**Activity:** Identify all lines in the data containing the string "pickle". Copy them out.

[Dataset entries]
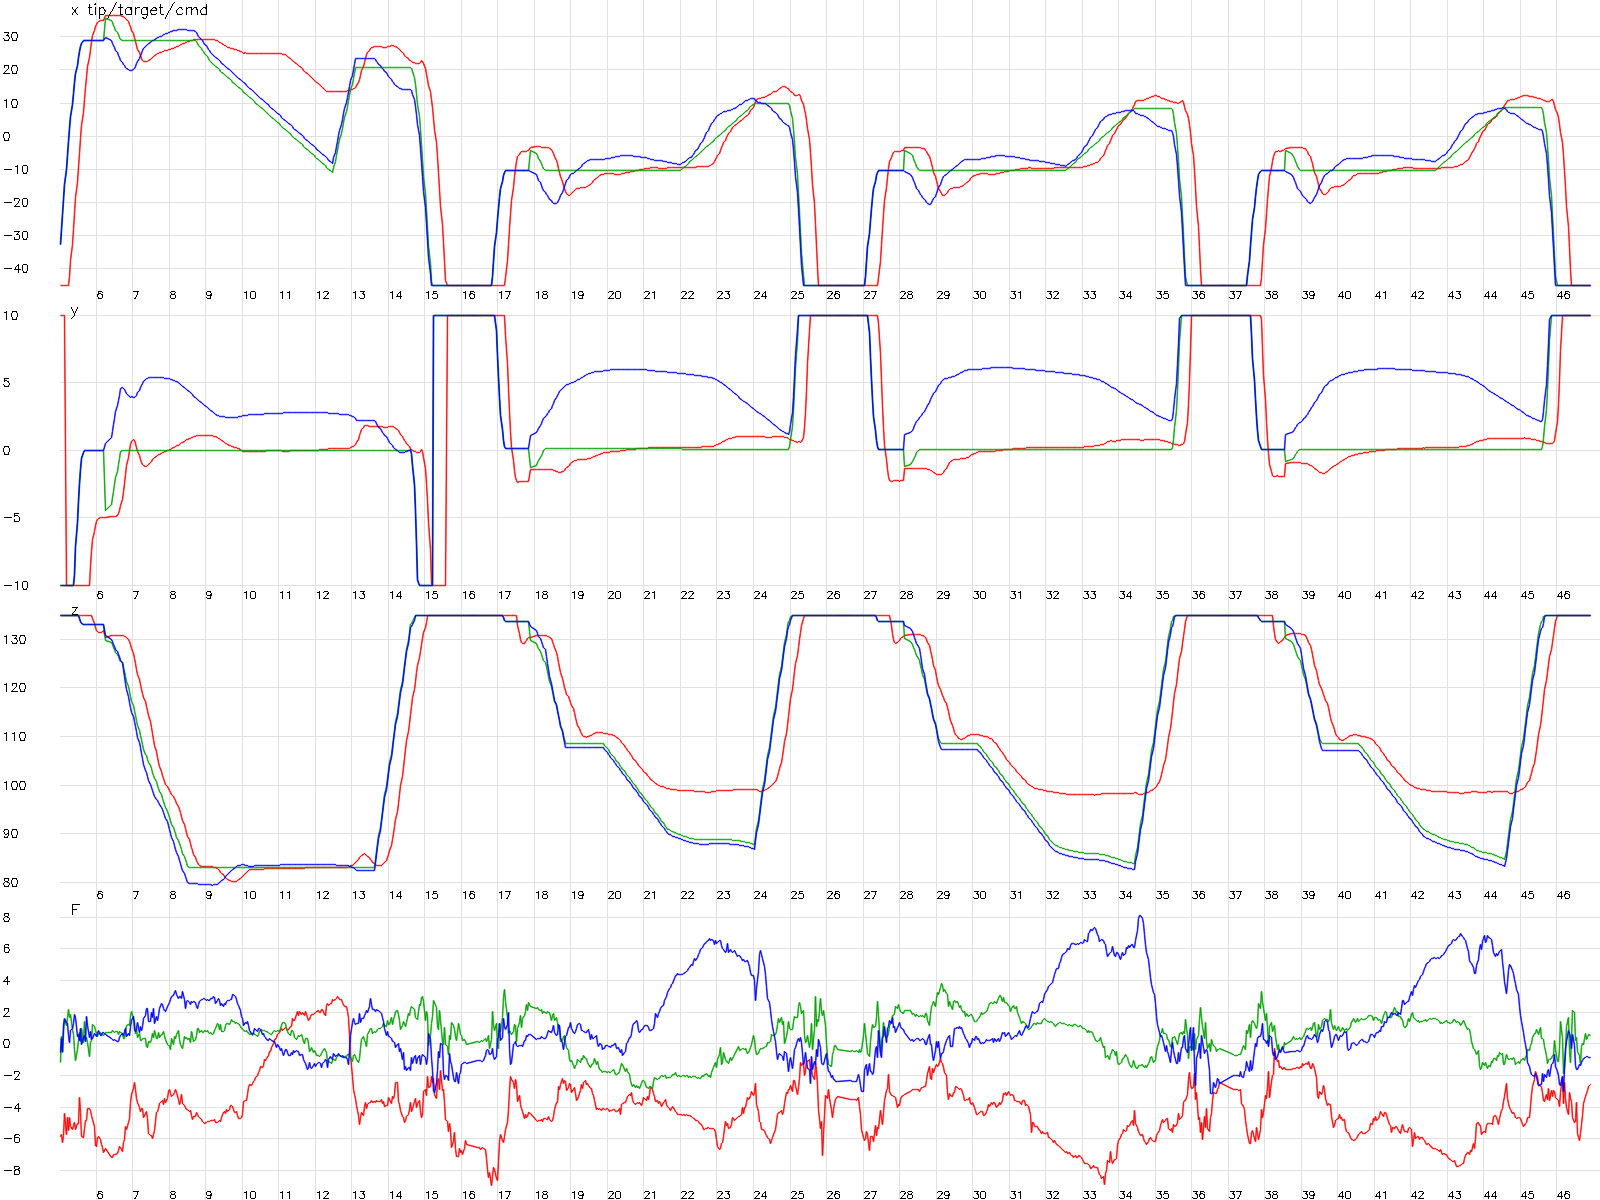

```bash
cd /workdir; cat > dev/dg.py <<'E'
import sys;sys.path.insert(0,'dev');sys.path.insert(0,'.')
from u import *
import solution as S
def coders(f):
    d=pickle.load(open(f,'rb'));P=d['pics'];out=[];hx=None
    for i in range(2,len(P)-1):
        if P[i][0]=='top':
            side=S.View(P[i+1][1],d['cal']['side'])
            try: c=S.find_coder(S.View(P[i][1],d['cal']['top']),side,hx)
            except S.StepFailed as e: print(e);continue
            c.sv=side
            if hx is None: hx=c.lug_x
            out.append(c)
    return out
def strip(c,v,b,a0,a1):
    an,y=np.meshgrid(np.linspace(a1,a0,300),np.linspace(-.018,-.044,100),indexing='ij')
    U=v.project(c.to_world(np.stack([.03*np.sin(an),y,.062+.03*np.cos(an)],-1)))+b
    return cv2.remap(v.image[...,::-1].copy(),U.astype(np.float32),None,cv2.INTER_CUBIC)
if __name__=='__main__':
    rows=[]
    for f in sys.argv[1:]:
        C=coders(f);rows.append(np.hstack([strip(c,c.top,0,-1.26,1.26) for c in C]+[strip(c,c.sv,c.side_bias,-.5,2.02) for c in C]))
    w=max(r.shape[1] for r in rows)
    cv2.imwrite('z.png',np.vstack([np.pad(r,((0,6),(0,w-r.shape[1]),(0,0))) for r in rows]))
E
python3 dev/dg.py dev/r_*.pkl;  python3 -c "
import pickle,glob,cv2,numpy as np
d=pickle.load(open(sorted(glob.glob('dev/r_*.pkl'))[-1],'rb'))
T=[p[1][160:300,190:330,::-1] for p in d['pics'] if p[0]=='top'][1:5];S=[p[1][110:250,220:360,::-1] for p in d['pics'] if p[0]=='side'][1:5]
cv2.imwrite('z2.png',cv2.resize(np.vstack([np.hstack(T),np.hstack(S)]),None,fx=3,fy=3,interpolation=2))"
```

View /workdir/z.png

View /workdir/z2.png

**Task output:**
    d=pickle.load(open(f,'rb'));P=d['pics'];out=[];hx=None
import pickle,glob,cv2,numpy as np
d=pickle.load(open(sorted(glob.glob('dev/r_*.pkl'))[-1],'rb'))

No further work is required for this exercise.